'A cornerstone player,' Arizona Diamondbacks' Christian Walker in last year of contract

Portrait of Nick Piecoro Nick Piecoro
Arizona Republic

SAN DIEGO — The Diamondbacks played a day game on Sunday, which meant pregame work on the field at Petco Park was limited. But two hours before first pitch, there was Christian Walker standing at first base, taking ground balls, catching throws from a teammate.

Walker was doing something he has been known for since he first arrived in Arizona more than seven years ago. He was putting in the work.

It is how, in his early 30s, he turned himself into one of the better all-around first basemen in baseball. It is how he has managed to put together one of the better first halves of anyone in the National League, to the point that his omission from the All-Star team on Sunday caused a minor stir in the Diamondbacks’ clubhouse.

And, in a way, it is how he has approached his impending free agency: by putting his head down and trusting that his work will continue to reward him.

“I think for me to be the best player I can on the field, it’s about the reps,” Walker said. “Come out every day, get lost in the work. Everybody says, ‘Trust the process,’ but it’s truly that for me. Every day focus on what I have to do to be prepared that day.”

Walker, 33, is a little past the halfway point of his platform season. It is going about as well as he could have hoped.

With 22 homers and 64 RBIs, he is on pace for 40 and 115, respectively; both would be career highs. He is playing his usual stellar defense. He is a durable anchor in the middle of the lineup, having started 88 of the Diamondbacks’ 90 games.

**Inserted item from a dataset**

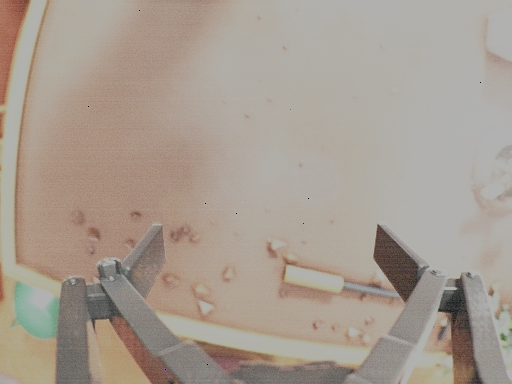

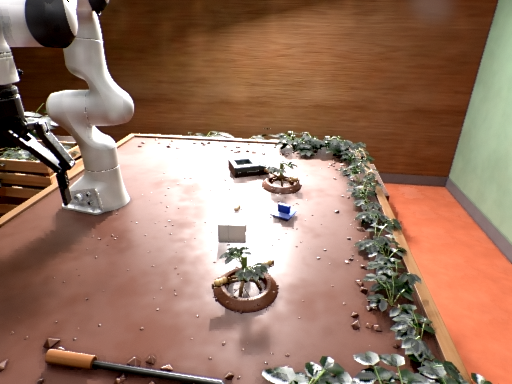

And he has managed to mostly avoid prolonged slumps — he has posted an OPS under .700 in a month only three times over the past three seasons — while enjoying scorching hot stretches, like last week’s series at Dodger Stadium, where he homered five times in three games.

Diamondbacks aim to bring back Walker

Walker continues to position himself for a healthy payday in free agency — and, for a change, the Diamondbacks do not sound content to let him walk, something they have done with many of the top free agents in franchise history.

“Of course,” Diamondbacks General Manager Mike Hazen said about whether he would have interest in re-signing Walker. “I don’t want to get into any conversations. But, yes, of course. He’s been a cornerstone player for us.”

When asked if there were any financial considerations he needed to weigh in determining whether bringing back Walker would be feasible, Hazen did not sound like he was preparing to let his first baseman walk without making an effort.

“I feel like we have enough flexibility,” he said, “all the way around with where we are financially that we’ll have room to do what we need to do.”

Moreover, Hazen raved about Walker’s all-around game. He said Walker does things he wants to see from all of his players, from his work ethic to his approach at the plate. He called Walker’s performance this year the “legit maturation of a really good hitter.”

“He’s everything in our clubhouse,” Hazen said.

Walker’s career path was anything but typical. A fourth-round pick by Baltimore out of South Carolina in 2012, he was trapped in the Orioles system at a time when slugger Chris Davis was signed to lucrative, multiyear contract. He bounced around on waivers in the spring of 2017, going from the Braves to the Reds and finally landing with the Diamondbacks, who also passed him through waivers before outrighting him to Triple-A Reno.

Career has had bumps but Walker's payday coming

Walker again found himself trapped behind an established first baseman, this time Paul Goldschmidt. While Walker finally did emerge in 2019 — the year after Goldschmidt was traded to St. Louis — he actually opened the season in a platoon with Jake Lamb and wasn’t going to get regular at-bats until Lamb went down with an early-season injury.

“It’s not easy when you’re trying to work your way to the big leagues, but you have this huge wall in front of you,” said former Diamondbacks outfielder David Peralta, who now plays for the San Diego Padres. “But the great thing about him was, he never stopped working. He was always getting better. He was just waiting for that opportunity and the opportunity came.”

Walker has been a solidly above-average offensive player ever since — except, that is, for 2021, when he had his season wrecked by an oblique injury.

At various points along the way, Walker never expected his career would advance this far, to the point where he is just a half-season away from free agency, with the chance to secure a life-changing contract. He said it has him feeling like he is “playing with house money, to some extent.”

Walker said that just because he is this close to free agency doesn’t mean he feels determined to test the open market.

“There’s no mindset with, like, trying to drive a market up or get the most,” he said. “If something happens, great, but it’s not about milking it for everything or anything like that.”

Walker said he is obviously aware of his contractual status, aware he could be playing elsewhere next year, but he said he is trying to approach the situation the best he knows how, by working the way he always works while also trying to be wide-eyed about everything he is experiencing.

“I don’t know what the future holds,” he said. “Obviously, I love Arizona and the guys here, and I love my teammates. Everything about it.

"But also the reality is there’s a chance this could be the last summer I’m playing with these guys, right? I’m just trying to appreciate it from all different angles and have the most fun I can and enjoy the moments the most I can.”